Being single and an outspoken critic of these infernal days, I can
afford to make the statement: I am not buying anyone any presents, and
I am asking everyone I know to not buy me anything. Some friends
think this is a good idea; those with children, however, sound wistful and
say, "I wish I could do that." Their tone of defeat and resignation
saddens and
angers me, especially when we consider that the recipients' lives will
largely go unimproved by Christmas morning loot. Reminds me of the story
of the three-year-old whose parents spent an absurd amount on some
extravagant toy, and the kid spent the next week playing in the box the
toy came in. Just to aggravate myself further, I plan to drive around
town the first garbage day after the 25th, to see the mounds of extra
garbage - mostly wrapping paper, itself printed with toxic inks and
contaminated with unrecyclable glitter and plastic ribbons, and
packaging materials for overly packaged, inferior quality Crap that is
given in a vain attempt to buy favor with one's loved ones. Each
upstanding houseful of citizens will have their own temporary, but
uniquely beautiful and socially meaningful, curbside shrine to
overconsumption.
This being the holiday season, I would be remiss if I did not bring up
that favorite topic of Santa's workshop, toys. Yessiree, toys are the
raison d'etre of little boys and girls - Pokemon, Beanie Babies,
Baby Furby. Dang, I wish I was a kid again! Then I'd be able to once
again whip myself into a frenzy over Cabbage Patch Kids. Or maybe Pogs.
Or Tamagotchi cyberpets (barf). Or
maybe - aw hell, whatever the annual fad is, that marketing confection
which leads the weak-willed to bargain-basement assault and battery, and
to eBay auctions where two bucks worth of carpet remnants and cheap
Chinese transistors command thousands of dollars under the guise of Tickle
Me Elmo. Maybe it's boomer nostalgia to think that toys really
were cooler in the past; in any event they were certainly more
durable than the slave-labor-assembled plastic Crap which fill the shelves
of mega-box retailers. Today's toys rarely outlast a kid's attention
span, which is saying pitifully little in this spastic Ritalin-popping
culture. Toys which are part of a marketing campaign, tied to some movie
or video or pop culture event - well, they just plain suck. The cool toys
I had as
a kid didn't need cross-marketing tie-ins: Lego, Meccano, Stratego, the
game of
Life (whose little white kid pins forever altered my view of family
life; if I want more than six kids, do I need to buy a second car?) - all
endlessly entertaining because they had no fixed outcome, no 39th level to
reach
and conquer and discard.
And don't even get me started on the whole tree issue.
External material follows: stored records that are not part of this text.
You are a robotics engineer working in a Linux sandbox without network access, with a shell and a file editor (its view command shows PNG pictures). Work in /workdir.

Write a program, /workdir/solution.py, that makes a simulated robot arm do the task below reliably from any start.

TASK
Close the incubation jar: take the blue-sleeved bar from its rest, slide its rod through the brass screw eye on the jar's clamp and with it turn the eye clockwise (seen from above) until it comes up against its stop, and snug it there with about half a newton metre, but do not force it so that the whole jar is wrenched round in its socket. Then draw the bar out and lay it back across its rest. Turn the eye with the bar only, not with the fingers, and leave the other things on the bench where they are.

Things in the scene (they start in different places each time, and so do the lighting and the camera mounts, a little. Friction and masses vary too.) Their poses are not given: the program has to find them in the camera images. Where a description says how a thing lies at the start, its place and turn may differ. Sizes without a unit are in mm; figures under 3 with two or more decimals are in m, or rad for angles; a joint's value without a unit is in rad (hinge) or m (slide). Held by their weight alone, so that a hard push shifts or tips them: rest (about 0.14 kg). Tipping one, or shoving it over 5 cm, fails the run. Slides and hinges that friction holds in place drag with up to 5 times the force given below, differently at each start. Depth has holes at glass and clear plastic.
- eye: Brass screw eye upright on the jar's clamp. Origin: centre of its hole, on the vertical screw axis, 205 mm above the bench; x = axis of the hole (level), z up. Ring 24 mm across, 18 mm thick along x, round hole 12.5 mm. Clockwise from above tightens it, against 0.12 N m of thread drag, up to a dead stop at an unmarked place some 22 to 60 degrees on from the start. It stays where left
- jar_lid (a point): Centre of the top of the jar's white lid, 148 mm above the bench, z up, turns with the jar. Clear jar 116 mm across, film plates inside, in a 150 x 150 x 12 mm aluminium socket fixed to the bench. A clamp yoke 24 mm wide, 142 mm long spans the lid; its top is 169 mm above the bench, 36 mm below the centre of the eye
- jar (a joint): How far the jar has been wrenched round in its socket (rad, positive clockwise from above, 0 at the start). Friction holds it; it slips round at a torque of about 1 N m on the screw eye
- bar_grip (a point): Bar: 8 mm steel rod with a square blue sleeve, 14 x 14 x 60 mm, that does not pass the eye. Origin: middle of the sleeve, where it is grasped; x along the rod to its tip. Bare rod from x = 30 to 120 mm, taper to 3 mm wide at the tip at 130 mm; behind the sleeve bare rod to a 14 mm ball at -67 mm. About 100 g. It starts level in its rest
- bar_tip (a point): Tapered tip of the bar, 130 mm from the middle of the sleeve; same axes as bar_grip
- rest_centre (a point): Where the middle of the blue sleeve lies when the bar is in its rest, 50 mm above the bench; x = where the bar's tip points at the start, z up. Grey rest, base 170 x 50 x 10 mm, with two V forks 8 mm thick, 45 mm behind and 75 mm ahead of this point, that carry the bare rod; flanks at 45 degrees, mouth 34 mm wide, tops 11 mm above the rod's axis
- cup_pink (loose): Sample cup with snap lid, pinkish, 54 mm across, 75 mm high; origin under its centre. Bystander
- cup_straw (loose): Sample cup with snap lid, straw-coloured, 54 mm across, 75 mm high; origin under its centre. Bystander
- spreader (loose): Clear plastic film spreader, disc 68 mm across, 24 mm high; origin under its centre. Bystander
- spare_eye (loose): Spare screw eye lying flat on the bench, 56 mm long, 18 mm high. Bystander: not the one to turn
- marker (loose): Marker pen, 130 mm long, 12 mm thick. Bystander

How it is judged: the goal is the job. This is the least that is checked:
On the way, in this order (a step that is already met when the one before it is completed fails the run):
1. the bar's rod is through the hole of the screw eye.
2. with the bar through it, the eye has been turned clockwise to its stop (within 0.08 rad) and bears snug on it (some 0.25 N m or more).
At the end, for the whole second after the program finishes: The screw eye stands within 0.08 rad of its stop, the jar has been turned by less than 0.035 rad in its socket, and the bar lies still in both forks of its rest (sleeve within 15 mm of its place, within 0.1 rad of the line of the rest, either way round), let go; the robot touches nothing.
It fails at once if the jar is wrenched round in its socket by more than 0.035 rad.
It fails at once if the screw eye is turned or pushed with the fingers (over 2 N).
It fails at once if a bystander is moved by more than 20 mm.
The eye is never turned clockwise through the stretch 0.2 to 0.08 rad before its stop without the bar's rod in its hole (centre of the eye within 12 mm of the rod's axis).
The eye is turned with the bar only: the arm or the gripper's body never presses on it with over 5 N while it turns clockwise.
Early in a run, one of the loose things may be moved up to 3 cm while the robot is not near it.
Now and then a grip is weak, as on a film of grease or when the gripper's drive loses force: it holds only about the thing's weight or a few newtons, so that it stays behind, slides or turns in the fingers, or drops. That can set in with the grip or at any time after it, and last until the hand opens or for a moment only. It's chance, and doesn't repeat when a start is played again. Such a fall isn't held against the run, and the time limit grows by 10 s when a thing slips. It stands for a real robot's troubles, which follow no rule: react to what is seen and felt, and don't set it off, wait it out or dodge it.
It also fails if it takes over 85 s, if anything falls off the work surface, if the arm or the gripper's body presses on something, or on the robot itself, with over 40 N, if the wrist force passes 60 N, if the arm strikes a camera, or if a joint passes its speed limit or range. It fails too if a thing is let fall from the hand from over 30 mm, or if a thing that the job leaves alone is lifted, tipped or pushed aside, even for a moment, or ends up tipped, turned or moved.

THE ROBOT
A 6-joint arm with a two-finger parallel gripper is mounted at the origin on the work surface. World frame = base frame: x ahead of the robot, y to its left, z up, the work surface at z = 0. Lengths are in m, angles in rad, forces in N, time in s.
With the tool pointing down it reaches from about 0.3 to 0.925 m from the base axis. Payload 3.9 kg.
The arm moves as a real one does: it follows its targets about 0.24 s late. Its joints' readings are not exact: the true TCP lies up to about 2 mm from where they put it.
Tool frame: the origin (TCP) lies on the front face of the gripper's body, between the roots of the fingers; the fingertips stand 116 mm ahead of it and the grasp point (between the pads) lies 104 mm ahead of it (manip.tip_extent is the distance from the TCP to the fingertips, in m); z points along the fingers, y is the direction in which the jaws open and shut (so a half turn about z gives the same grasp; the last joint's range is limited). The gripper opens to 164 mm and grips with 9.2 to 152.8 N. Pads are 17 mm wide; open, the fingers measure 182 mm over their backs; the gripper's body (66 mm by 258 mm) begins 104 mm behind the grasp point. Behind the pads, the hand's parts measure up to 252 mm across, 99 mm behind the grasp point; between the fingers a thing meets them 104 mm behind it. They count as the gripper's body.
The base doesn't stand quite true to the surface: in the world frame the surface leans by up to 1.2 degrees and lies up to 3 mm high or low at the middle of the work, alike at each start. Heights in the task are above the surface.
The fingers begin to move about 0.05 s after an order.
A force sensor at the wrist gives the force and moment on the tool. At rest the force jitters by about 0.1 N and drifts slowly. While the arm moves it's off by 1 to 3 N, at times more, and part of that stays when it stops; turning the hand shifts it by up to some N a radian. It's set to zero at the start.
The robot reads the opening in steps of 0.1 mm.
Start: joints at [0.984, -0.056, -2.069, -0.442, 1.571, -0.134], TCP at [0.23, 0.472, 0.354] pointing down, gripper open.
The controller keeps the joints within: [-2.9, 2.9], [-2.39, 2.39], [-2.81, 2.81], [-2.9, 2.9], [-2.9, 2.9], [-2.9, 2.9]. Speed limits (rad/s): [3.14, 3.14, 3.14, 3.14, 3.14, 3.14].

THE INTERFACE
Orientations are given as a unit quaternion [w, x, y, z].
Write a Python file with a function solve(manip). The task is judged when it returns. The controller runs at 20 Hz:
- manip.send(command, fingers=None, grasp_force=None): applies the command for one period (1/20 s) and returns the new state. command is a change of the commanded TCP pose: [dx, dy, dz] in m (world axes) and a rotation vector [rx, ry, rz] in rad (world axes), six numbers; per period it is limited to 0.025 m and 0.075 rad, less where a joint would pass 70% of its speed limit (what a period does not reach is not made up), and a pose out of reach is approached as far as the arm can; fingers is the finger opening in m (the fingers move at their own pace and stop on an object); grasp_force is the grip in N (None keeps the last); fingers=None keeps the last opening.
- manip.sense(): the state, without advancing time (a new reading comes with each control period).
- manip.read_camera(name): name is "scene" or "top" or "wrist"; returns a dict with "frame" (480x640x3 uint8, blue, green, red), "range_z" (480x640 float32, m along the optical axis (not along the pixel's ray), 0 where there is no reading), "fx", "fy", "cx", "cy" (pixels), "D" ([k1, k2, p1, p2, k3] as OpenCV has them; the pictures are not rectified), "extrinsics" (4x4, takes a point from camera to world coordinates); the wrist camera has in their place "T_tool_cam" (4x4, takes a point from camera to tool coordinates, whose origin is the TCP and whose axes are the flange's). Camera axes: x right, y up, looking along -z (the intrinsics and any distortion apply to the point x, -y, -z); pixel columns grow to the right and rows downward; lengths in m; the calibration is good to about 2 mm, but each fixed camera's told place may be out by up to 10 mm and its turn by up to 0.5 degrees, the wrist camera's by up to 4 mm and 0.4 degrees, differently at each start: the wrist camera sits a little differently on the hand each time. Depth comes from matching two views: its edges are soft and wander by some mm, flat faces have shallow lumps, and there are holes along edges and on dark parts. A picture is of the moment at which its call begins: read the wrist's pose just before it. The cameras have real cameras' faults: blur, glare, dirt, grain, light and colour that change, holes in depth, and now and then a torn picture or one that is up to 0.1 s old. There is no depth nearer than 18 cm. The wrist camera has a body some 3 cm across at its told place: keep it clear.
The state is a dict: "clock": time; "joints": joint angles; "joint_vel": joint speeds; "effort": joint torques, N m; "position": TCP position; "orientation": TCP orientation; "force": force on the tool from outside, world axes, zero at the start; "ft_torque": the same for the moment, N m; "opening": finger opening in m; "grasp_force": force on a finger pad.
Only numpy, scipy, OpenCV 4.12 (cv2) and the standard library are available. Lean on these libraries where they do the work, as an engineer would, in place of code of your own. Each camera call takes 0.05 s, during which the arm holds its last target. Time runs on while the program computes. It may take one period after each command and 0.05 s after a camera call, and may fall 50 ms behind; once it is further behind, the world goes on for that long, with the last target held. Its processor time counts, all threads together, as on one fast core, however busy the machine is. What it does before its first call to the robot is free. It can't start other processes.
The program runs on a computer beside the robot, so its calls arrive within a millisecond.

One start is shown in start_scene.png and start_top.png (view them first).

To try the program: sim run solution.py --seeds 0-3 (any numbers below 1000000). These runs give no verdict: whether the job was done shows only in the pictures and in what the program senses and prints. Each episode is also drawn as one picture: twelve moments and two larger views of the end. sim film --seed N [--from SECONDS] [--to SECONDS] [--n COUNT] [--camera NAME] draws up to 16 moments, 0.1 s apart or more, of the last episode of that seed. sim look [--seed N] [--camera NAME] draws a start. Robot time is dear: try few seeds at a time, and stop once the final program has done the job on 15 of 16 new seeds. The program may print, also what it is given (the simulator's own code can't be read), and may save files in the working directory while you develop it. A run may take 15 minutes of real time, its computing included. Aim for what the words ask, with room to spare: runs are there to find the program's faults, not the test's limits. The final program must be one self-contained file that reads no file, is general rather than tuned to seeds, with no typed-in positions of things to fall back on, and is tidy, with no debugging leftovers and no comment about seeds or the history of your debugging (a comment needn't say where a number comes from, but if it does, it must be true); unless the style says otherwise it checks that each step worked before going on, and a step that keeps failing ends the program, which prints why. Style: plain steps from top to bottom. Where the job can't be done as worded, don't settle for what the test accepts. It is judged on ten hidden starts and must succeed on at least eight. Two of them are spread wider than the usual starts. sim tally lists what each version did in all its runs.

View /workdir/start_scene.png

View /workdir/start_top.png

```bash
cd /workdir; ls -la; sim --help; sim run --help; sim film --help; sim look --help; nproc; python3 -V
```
On average,
trees consume more carbon dioxide and give off more oxygen when they're
wee saplings, so why would you cut down a perfectly good living organism,
drag it indoors, and decorate it with ugly lights (the good ones are
outside, impressing the neighbors) and kitschy knick-knacks? If people
really want to be traditional, they ought to affix candles to the tree,
like they did in the Good Ole Days. When the house burns down, you get to
buy a new house - and fill it with more Crap! And what could be more
American than that?
In all seriousness, the holiday season irritates me so because the
message
of the season is lost amidst the commercial blah-blah-blah that attempts
to drown us daily. But there are people who refuse to accept global
capitalism; some of them were in Seattle last month, and others stayed
home, spreading the word via the Web. Like the stickers used to
say: We Are Everywhere! Get out there and make yourself heard.
And if you still have to give gifts, give something that's more you
than
merchandise: your time and good will.